O ideal de distribuir bens e poderes consta também no ideário e nos textos de Victor Hugo, que escreveu: “a consciência do homem é o pensamento de Deus”. Numa carta a Lamartine (1790-1869), em 24.06.1862, Victor Hugo também defende o ideal distributista: “universalizar a propriedade – o que é o contrário de aboli-la – suprimindo o parasitismo, significa conseguir esse ideal: todos os homens proprietários e nenhum homem patrão, eis para mim a verdadeira economia social e política”. O correto é abolir a miséria, difundir os bens, erradicar as grandes fortunas privadas, ter vasto patrimônio estatal-social, promover a IGUALDADE NATURAL.
A apologia da consciência está presente também em Balzac, “a nossa consciência é um juiz infalível, enquanto não a assassinamos” (cf. “A pele do Onagro”).
Num parêntese, a frase que ensina que o clero deve formar consciências significa que deve ajudar as consciências, atuar como ajudantes no movimento próprio da consciência de cada pessoa, como agem os bons educadores. Da mesma forma, Montaigne destacava que cada pessoa tem, em si, as leis e o tribunal, diante do qual comparecemos, para julgar nossos atos, corrigirmos nossa vida e dirigi-la ao Bem, ao bem geral. O Julgamento de Deus é feito por Deus, pela sociedade e por nós mesmos, numa Comunhão, tal como fomos feitos para seremos co-criadores do Universo, co-redentores, assim somos co-juízes.
A sociedade deve reger-se pela consciência das pessoas e isso explica racionalmente a regra que o Estado deve servir (estar vinculado, subordinado, pautado pelo bem comum) à sociedade (às pessoas). O direito natural, lei natural ou justiça geral (social, legal) significa “as exigências da natureza social do ser humano”, “as condições de desenvolvimento e saúde social de todas as pessoas” (cf. Jacques Leclercq, no livro “O fundamento do direito e a sociedade”).
Este ponto também foi frisado por Pio XI, num discurso ao Colégio de Cardeais (20.12.1926), onde o papa criticava as teorias autoritárias (fascistas) de Estado que surgiam na Itália: “essa noção de Estado… [do fascismo] é totalmente contrária à doutrina católica: o Estado como um fim último de si mesmo; a ordenação exclusiva do cidadão ao Estado; a orientação absoluta de tudo ao Estado; o Estado como resumo de tudo”. O Estado, na visão cristã e racional, é um servidor da sociedade, toda a estrutura estatal não passa, ontologicamente, de “serviço público”, serviço ao povo. Só assim o Estado torna-se bom, legítimo.
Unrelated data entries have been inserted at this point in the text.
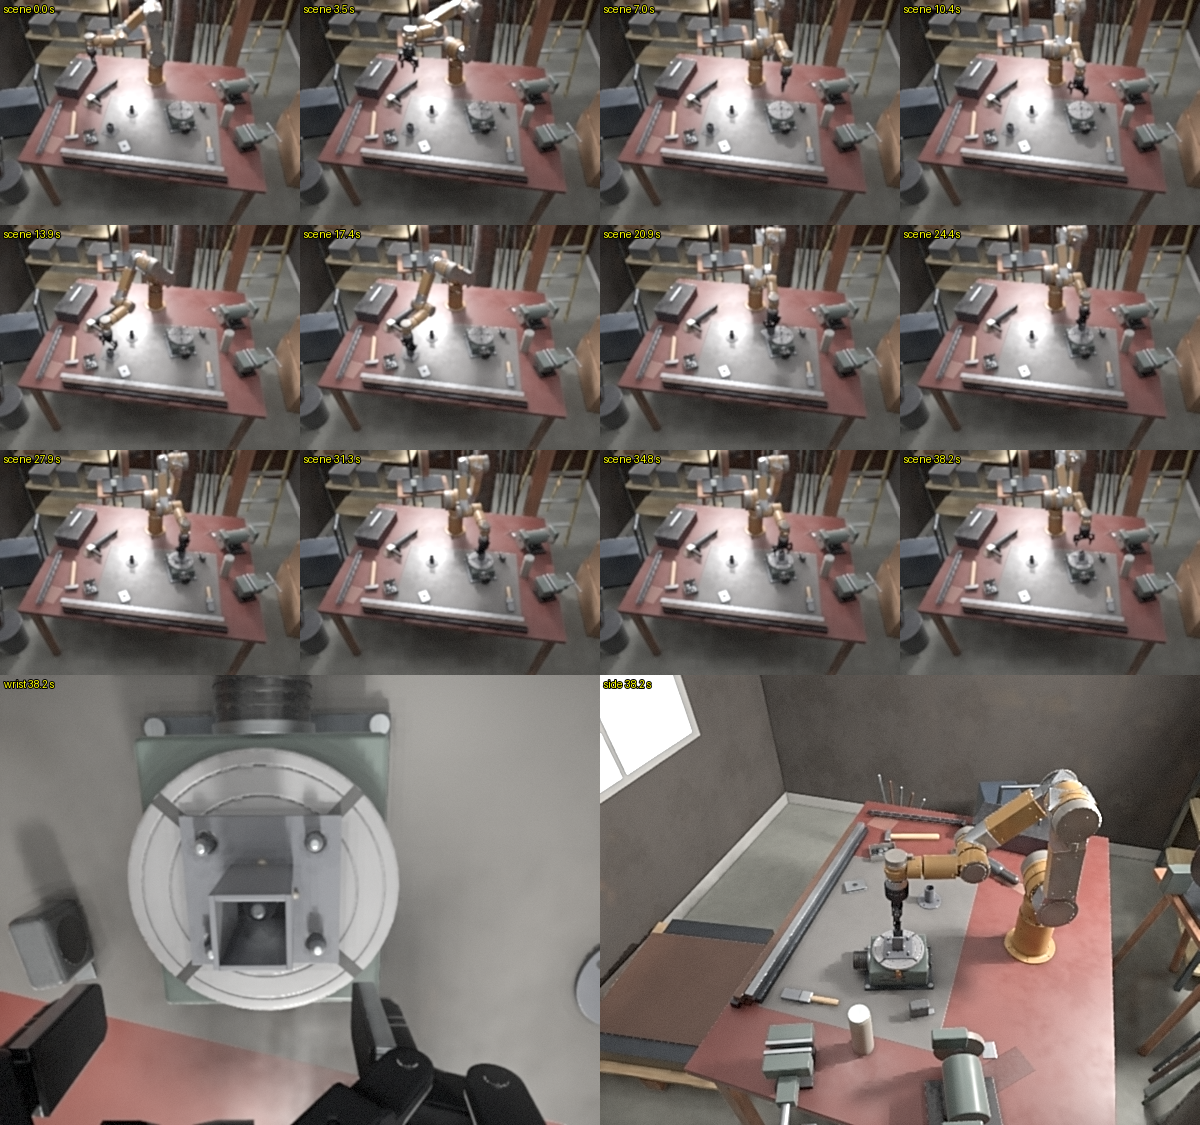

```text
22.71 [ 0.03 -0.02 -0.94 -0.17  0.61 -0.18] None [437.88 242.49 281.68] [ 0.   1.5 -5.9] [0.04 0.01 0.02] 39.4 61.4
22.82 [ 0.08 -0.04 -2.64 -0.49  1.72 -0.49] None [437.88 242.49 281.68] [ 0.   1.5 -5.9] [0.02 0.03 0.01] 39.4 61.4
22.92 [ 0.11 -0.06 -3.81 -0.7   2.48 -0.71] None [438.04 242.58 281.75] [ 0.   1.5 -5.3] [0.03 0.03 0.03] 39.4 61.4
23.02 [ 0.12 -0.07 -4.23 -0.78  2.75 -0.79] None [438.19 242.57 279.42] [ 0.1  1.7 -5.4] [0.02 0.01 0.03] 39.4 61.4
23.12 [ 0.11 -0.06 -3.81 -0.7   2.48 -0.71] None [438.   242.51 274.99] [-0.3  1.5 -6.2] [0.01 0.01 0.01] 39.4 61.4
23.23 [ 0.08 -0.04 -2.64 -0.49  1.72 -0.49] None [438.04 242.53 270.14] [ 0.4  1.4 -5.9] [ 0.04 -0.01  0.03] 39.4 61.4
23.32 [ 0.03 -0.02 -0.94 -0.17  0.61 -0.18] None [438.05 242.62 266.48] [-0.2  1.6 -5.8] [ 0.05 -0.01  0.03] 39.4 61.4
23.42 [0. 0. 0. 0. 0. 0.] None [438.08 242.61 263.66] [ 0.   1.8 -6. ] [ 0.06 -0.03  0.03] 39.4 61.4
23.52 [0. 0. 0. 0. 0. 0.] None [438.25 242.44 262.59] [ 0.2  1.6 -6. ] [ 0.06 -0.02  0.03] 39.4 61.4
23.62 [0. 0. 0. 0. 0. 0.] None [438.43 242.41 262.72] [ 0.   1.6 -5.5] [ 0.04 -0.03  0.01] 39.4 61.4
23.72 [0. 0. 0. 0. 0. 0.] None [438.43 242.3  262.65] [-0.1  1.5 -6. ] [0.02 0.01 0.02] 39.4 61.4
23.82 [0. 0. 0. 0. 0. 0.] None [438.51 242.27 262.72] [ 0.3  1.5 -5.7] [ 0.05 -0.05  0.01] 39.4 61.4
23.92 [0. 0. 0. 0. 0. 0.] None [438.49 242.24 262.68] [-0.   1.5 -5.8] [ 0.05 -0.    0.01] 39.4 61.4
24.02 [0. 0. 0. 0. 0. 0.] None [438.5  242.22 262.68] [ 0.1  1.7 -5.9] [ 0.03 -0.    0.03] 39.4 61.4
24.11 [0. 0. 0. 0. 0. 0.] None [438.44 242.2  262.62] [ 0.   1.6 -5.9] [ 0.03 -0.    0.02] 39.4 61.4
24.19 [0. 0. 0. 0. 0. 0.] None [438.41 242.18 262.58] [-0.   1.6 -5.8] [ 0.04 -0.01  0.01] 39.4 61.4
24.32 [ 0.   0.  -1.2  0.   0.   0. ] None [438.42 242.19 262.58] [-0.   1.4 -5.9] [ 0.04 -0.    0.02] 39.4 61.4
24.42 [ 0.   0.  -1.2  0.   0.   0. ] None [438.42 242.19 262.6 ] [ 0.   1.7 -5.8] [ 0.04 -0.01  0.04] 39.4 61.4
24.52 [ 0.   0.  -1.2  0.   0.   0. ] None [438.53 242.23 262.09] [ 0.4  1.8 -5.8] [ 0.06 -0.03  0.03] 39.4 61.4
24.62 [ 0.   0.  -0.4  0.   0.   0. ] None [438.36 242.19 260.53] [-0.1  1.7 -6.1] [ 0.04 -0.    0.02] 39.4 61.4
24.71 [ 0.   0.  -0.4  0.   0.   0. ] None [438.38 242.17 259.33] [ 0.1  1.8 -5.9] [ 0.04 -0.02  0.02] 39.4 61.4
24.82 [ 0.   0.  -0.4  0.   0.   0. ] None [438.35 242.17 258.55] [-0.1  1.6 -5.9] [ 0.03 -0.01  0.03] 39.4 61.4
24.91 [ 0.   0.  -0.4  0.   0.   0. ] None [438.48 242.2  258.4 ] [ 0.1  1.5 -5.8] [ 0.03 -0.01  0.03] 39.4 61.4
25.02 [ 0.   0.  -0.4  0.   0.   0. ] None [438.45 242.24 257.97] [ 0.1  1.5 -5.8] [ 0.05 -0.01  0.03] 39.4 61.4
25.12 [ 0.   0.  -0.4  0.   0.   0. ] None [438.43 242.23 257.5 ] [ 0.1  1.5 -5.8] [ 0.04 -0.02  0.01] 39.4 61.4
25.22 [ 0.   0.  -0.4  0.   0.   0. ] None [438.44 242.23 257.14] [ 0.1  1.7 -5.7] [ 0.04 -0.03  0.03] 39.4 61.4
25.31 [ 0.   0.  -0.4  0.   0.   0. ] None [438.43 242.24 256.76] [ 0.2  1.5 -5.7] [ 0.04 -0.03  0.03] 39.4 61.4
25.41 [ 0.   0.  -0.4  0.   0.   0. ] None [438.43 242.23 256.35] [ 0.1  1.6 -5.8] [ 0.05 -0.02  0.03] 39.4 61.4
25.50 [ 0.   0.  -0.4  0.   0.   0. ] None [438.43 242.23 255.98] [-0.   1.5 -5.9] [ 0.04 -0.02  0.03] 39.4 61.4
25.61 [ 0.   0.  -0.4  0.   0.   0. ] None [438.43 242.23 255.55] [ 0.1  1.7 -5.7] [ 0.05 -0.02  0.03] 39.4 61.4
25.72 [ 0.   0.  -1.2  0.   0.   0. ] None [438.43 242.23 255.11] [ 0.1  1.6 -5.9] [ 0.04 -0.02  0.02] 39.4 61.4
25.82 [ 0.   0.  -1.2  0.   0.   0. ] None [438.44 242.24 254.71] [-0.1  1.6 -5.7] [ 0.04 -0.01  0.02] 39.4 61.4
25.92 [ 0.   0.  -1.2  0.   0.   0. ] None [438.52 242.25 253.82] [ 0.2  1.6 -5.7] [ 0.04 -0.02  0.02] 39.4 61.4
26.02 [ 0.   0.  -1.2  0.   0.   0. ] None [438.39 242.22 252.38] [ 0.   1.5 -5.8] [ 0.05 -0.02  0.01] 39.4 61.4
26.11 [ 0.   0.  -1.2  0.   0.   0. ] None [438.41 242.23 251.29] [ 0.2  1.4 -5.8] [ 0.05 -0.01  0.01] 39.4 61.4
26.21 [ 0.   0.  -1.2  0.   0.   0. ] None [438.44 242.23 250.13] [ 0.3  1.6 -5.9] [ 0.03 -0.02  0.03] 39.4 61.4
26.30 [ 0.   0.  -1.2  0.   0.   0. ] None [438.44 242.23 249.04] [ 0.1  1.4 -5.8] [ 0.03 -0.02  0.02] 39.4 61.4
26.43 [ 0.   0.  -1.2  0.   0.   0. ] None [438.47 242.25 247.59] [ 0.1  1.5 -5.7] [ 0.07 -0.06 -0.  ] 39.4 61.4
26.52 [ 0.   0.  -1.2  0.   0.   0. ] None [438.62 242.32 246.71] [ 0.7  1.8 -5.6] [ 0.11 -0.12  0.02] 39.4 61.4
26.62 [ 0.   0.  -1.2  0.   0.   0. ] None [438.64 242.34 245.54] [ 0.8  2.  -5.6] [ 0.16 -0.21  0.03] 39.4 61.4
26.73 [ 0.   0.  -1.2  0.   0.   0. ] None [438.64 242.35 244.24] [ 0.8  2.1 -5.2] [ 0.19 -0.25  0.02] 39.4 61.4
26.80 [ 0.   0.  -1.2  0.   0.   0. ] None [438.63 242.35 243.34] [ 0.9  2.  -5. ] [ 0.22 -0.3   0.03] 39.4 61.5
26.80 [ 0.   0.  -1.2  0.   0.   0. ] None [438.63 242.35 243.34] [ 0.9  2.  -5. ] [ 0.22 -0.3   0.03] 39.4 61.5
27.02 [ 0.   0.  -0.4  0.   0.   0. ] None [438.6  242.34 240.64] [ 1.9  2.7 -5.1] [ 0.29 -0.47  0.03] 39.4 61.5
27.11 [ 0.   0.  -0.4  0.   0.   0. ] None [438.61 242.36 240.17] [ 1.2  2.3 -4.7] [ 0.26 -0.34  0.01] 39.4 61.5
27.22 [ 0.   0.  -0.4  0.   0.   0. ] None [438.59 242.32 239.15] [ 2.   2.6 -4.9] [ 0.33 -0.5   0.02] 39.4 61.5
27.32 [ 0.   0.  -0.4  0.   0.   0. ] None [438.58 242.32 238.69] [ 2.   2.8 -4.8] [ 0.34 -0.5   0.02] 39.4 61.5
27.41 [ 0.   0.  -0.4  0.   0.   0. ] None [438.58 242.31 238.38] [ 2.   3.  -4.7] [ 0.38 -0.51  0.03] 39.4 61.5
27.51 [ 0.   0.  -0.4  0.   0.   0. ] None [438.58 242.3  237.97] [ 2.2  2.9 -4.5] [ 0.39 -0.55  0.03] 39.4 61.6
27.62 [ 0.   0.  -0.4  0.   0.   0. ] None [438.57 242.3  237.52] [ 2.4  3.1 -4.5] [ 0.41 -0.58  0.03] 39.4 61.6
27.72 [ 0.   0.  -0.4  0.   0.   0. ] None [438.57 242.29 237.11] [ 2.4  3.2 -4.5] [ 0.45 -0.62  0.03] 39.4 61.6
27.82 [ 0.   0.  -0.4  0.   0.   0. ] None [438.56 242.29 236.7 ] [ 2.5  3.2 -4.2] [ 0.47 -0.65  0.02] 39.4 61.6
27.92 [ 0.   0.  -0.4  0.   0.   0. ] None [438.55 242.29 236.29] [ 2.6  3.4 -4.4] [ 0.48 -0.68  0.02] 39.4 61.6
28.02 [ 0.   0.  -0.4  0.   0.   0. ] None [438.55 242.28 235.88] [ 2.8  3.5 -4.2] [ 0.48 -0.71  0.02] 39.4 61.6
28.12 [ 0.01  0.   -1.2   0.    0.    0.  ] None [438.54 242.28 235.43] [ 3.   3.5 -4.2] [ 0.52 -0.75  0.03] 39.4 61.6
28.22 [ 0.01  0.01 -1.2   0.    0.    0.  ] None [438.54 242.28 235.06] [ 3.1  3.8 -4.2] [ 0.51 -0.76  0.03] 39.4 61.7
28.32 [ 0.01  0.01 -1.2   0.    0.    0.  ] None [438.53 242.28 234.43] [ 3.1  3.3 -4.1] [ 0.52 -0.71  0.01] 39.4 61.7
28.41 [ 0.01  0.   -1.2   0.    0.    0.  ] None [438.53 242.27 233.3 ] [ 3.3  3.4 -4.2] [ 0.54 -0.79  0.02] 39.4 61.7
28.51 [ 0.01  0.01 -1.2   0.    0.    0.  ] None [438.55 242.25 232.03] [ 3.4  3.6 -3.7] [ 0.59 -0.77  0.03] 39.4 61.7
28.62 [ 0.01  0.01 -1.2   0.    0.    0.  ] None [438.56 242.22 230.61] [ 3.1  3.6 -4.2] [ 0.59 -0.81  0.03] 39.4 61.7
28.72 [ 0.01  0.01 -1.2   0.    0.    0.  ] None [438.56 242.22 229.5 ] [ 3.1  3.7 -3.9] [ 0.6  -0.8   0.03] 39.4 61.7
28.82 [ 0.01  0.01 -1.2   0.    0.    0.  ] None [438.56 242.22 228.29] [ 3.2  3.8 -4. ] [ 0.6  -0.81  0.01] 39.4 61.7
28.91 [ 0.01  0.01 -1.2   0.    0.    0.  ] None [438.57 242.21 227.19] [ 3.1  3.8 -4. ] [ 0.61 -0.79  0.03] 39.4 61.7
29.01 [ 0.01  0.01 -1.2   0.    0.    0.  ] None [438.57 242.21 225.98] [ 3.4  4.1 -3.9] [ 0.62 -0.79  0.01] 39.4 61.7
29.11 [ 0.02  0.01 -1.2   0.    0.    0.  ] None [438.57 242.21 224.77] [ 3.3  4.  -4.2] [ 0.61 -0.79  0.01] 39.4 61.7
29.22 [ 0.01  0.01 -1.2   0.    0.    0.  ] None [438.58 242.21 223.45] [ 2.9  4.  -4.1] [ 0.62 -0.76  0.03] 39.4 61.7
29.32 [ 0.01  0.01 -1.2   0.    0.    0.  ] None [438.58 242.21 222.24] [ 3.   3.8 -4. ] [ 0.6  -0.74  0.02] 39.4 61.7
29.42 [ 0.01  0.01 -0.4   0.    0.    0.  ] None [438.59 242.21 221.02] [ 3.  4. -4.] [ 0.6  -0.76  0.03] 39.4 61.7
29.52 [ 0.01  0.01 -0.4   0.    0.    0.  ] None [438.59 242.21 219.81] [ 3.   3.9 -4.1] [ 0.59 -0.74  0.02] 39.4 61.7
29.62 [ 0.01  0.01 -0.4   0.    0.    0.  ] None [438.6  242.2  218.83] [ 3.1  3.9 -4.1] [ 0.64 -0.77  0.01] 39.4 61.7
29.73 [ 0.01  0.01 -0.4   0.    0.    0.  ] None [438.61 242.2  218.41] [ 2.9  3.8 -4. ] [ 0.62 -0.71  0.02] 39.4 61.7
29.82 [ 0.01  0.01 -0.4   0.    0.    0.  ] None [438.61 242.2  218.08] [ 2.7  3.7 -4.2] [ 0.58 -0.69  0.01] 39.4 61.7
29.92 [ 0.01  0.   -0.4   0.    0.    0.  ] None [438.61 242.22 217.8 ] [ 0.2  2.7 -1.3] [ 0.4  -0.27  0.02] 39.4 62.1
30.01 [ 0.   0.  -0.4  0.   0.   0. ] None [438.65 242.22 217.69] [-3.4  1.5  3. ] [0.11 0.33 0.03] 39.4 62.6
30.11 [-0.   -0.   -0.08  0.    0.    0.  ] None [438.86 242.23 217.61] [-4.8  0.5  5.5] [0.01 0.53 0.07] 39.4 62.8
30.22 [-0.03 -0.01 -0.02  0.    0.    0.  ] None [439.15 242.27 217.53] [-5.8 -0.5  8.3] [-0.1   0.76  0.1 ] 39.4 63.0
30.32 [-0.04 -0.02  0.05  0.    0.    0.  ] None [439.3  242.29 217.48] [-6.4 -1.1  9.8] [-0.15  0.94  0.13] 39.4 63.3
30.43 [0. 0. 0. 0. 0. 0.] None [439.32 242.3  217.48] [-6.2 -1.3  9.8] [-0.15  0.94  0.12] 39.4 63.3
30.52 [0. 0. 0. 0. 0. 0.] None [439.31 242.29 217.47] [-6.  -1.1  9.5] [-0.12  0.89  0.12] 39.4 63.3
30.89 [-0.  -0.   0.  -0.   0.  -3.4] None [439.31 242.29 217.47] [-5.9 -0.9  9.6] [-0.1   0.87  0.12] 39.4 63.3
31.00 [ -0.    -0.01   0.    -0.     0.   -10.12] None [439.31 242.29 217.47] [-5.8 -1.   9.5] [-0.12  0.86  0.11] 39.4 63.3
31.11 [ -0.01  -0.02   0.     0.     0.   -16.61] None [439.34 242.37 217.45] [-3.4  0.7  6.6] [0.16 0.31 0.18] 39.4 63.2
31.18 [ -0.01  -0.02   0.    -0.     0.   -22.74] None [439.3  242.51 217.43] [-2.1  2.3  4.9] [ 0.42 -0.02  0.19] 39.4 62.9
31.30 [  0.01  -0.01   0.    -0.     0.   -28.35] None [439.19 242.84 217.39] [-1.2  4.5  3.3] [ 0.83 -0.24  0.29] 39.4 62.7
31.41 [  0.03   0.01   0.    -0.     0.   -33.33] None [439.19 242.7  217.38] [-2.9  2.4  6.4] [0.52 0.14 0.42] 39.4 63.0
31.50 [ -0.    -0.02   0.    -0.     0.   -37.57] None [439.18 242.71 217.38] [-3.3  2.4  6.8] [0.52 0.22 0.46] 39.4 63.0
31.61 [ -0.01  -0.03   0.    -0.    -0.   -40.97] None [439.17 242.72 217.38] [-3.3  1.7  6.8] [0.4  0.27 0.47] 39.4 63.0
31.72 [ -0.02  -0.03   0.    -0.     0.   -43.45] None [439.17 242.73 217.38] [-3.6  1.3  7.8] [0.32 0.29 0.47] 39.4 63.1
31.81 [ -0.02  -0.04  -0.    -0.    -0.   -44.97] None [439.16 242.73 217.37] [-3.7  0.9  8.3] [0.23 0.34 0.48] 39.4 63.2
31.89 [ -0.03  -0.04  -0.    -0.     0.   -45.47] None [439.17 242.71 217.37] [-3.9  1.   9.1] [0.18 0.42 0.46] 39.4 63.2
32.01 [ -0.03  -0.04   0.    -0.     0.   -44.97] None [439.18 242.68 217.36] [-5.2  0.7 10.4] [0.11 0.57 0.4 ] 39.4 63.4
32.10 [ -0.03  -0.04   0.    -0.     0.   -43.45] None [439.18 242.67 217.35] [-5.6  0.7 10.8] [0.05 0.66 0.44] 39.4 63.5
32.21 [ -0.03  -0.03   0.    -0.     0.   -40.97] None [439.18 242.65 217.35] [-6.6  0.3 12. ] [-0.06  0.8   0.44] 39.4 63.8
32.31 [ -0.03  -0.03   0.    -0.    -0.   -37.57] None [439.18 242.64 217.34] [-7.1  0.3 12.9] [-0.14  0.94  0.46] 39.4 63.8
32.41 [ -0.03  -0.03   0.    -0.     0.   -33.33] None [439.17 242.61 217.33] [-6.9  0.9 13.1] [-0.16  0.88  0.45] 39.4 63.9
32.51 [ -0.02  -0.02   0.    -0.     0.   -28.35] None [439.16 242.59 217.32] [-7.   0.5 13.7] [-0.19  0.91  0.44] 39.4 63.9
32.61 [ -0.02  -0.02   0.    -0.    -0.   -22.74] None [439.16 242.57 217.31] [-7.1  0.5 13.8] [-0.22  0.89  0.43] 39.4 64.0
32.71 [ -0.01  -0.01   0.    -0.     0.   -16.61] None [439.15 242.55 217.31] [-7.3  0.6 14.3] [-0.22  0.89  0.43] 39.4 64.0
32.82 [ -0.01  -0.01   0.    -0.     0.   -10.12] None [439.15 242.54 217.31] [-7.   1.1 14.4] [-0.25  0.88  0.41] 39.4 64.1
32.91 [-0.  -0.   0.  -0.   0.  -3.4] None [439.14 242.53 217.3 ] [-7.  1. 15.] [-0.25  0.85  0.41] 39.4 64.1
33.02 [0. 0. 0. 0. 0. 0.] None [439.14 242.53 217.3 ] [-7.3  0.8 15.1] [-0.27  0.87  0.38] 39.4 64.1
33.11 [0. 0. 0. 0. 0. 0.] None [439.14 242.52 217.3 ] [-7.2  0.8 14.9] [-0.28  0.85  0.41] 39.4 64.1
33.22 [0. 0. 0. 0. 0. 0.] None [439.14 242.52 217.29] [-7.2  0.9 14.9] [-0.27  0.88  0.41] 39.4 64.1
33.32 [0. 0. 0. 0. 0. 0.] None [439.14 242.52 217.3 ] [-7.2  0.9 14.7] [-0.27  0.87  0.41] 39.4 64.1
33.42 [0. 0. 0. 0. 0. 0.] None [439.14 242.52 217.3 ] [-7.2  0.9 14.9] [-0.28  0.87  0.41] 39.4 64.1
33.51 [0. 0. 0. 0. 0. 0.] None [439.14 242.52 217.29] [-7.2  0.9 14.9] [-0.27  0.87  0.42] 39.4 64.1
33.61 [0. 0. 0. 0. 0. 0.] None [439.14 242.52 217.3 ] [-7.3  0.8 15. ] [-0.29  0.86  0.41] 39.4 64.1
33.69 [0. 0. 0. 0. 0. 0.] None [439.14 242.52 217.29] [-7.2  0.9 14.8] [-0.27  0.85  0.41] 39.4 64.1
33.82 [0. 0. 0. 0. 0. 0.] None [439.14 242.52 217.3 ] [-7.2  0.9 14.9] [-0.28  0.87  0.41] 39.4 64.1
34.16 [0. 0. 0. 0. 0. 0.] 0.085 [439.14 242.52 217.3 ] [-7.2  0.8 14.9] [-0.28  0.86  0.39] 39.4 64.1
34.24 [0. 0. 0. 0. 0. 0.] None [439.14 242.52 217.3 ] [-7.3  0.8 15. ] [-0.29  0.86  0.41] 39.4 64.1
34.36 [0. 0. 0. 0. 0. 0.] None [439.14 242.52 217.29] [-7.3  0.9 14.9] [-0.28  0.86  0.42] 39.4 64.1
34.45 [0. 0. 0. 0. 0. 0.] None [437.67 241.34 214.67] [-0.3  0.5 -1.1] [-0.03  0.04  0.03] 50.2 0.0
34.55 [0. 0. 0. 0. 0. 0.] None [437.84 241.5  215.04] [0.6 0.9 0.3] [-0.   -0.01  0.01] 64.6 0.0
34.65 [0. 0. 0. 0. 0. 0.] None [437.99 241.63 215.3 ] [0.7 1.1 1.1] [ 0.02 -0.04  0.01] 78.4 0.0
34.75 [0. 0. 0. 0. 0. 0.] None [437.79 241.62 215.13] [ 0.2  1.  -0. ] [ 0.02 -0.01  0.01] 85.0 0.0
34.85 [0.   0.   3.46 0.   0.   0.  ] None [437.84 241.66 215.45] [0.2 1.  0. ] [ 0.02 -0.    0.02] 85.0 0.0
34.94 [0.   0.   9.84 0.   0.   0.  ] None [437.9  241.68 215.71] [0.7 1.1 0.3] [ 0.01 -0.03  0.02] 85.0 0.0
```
A consciência das pessoas (da sociedade), o DIÁLOGO (A DIALÉTICA VIVA) é a fonte imediata do direito legítimo e vivo, a fonte direta da soberania, pois é a sociedade que é soberana, e não o Estado (este tem o senhorio por participação, na medida em que representa as idéias e interesses da sociedade, das pessoas).
Esta proposição central do jusnaturalismo também justifica e exige o júri, a participação da população na prestação jurisdicional, tal como uma reforma do Judiciário, colocando-o (tal como o Banco Central e outras instituições) sob o controle popular, DO PODER POPULAR.